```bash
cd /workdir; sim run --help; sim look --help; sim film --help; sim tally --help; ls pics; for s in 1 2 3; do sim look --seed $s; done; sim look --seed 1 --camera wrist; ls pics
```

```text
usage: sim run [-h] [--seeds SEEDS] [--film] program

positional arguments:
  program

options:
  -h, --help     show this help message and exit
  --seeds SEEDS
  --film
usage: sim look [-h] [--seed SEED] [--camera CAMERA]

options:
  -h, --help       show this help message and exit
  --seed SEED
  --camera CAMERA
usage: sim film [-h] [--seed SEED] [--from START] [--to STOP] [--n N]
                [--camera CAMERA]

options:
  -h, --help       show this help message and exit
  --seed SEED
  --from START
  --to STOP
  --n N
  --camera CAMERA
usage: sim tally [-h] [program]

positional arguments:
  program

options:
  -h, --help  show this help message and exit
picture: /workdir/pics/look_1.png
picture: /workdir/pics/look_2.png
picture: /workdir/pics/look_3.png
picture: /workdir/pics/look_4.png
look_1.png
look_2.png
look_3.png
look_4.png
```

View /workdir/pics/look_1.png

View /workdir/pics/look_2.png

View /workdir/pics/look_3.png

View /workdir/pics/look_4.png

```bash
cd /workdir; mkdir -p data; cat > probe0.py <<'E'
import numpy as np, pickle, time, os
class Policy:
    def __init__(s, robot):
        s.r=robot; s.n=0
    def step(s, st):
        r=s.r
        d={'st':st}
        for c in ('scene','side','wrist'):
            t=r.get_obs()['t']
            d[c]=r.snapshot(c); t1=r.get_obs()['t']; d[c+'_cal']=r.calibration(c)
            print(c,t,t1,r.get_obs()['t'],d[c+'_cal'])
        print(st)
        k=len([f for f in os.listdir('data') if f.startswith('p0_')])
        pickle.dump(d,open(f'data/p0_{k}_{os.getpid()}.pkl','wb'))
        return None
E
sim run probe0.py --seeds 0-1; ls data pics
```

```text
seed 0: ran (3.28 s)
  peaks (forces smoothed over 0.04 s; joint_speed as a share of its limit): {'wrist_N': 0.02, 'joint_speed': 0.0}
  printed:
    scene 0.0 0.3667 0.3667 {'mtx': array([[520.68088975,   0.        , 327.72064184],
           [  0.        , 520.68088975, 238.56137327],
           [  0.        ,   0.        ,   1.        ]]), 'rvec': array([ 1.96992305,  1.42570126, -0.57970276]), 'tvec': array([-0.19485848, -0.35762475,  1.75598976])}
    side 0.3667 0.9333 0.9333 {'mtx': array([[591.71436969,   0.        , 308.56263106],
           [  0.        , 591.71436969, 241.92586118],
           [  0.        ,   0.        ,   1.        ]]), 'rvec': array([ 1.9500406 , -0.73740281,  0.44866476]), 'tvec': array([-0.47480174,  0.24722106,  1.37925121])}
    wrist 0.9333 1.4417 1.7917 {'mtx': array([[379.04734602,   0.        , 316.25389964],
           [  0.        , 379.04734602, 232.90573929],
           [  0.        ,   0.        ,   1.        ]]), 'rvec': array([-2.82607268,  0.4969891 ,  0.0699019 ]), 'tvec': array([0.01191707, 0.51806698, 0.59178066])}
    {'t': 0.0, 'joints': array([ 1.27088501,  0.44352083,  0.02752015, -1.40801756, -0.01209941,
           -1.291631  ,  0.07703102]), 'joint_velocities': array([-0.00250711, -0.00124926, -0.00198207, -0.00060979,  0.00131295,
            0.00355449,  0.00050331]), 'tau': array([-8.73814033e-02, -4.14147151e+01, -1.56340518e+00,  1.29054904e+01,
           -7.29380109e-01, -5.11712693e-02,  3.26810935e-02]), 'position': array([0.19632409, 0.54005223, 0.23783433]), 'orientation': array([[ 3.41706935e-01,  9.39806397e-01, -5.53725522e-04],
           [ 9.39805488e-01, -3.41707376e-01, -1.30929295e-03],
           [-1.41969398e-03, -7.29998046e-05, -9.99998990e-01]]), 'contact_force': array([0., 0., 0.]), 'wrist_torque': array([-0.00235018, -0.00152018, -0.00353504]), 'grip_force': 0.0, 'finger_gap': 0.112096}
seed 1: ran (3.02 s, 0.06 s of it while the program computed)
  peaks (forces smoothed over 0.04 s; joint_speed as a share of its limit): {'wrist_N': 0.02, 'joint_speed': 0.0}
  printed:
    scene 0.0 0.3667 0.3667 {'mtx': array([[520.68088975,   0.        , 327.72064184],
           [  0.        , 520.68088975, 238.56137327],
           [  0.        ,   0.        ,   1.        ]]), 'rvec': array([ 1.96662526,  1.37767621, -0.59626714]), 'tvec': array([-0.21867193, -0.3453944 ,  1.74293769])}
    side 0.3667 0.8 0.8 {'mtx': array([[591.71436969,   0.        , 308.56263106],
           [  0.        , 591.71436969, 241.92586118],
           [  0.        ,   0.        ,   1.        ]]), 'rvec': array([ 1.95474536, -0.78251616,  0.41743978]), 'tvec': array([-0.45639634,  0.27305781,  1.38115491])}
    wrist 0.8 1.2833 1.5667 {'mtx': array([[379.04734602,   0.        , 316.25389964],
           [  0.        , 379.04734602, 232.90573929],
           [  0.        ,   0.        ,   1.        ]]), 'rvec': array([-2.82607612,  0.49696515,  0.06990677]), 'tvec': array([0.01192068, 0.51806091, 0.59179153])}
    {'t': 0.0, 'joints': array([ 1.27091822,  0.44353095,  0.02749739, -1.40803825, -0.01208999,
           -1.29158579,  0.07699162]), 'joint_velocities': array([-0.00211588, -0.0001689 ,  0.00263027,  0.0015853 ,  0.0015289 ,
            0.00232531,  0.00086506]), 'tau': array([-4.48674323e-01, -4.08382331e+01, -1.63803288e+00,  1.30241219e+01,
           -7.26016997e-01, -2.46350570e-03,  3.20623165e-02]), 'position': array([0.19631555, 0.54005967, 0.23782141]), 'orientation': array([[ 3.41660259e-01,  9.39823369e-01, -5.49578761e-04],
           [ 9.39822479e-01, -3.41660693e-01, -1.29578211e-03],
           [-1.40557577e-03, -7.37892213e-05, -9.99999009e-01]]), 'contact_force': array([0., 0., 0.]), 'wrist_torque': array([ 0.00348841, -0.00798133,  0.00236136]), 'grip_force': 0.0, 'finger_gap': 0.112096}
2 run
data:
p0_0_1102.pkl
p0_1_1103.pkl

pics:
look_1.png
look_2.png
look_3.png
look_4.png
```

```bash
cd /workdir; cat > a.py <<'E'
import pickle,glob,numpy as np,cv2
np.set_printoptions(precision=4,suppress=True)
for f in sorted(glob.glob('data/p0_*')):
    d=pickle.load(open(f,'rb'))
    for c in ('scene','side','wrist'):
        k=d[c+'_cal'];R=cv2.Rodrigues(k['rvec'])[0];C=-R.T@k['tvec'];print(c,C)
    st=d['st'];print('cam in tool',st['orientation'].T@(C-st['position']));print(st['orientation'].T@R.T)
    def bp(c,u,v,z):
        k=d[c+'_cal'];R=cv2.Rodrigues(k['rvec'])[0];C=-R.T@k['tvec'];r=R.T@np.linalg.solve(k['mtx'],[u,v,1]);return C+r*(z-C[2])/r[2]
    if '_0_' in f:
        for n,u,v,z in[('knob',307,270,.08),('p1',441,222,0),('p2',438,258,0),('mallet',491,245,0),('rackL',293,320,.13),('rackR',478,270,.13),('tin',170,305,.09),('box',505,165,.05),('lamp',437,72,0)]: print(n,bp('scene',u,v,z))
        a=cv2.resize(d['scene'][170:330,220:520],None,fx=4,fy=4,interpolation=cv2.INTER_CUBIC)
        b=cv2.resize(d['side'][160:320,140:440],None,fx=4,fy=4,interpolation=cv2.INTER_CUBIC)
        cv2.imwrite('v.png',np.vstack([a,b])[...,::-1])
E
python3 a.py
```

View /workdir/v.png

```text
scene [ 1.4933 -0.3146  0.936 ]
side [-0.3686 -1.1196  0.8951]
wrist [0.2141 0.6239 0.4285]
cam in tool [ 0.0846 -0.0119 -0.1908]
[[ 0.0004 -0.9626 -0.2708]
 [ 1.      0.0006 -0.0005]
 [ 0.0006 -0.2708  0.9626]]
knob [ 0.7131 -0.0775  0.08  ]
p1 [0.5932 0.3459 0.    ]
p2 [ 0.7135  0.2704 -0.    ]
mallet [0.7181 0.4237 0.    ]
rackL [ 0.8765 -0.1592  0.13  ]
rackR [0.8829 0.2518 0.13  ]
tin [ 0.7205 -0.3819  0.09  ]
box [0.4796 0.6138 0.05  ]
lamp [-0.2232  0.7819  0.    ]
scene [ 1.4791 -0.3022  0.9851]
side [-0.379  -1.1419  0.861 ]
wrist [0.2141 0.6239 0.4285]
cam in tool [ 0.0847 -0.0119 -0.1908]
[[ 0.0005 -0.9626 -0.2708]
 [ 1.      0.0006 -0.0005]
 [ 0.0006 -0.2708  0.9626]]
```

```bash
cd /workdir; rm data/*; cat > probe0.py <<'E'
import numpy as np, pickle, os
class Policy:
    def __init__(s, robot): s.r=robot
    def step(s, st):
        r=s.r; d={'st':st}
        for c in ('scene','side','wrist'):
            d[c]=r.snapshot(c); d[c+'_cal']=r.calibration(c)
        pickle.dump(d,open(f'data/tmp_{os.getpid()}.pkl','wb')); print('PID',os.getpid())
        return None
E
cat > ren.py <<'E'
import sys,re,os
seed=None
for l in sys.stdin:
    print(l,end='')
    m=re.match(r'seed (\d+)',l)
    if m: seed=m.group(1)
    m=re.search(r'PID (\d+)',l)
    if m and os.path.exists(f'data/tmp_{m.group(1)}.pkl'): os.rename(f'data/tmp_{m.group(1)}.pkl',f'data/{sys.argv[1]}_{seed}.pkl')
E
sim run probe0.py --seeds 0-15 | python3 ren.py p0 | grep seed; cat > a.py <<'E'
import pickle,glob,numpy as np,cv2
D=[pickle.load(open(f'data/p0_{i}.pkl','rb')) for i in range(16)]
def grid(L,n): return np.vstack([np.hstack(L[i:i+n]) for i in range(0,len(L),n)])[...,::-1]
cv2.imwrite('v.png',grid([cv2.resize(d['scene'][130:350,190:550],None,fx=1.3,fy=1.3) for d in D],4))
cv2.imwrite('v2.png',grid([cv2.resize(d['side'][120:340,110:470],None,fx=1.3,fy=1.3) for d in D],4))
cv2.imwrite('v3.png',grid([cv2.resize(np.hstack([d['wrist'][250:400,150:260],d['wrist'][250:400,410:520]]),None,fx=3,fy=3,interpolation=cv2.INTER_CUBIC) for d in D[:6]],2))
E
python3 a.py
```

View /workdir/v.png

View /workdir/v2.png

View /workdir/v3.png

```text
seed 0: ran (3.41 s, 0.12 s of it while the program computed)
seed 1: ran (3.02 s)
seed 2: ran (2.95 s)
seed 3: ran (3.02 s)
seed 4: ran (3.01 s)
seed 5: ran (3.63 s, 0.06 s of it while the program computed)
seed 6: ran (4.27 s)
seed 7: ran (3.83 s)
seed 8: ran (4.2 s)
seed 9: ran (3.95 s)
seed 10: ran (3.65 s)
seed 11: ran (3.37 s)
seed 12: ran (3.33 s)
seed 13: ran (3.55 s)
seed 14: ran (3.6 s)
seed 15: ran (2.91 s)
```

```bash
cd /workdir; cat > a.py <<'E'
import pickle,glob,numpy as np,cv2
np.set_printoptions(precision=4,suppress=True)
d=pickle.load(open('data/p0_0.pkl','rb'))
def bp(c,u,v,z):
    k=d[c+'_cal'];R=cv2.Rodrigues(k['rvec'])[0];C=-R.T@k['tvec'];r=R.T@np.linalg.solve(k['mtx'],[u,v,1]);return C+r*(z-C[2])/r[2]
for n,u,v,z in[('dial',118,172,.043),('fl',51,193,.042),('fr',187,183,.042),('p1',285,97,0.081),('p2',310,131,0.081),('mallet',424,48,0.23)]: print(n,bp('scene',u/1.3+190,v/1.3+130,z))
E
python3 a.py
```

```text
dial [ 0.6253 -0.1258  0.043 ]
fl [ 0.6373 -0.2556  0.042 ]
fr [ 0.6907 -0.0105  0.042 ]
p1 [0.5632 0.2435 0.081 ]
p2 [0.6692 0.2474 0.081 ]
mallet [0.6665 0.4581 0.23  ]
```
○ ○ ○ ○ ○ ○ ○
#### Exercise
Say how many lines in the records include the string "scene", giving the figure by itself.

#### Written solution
11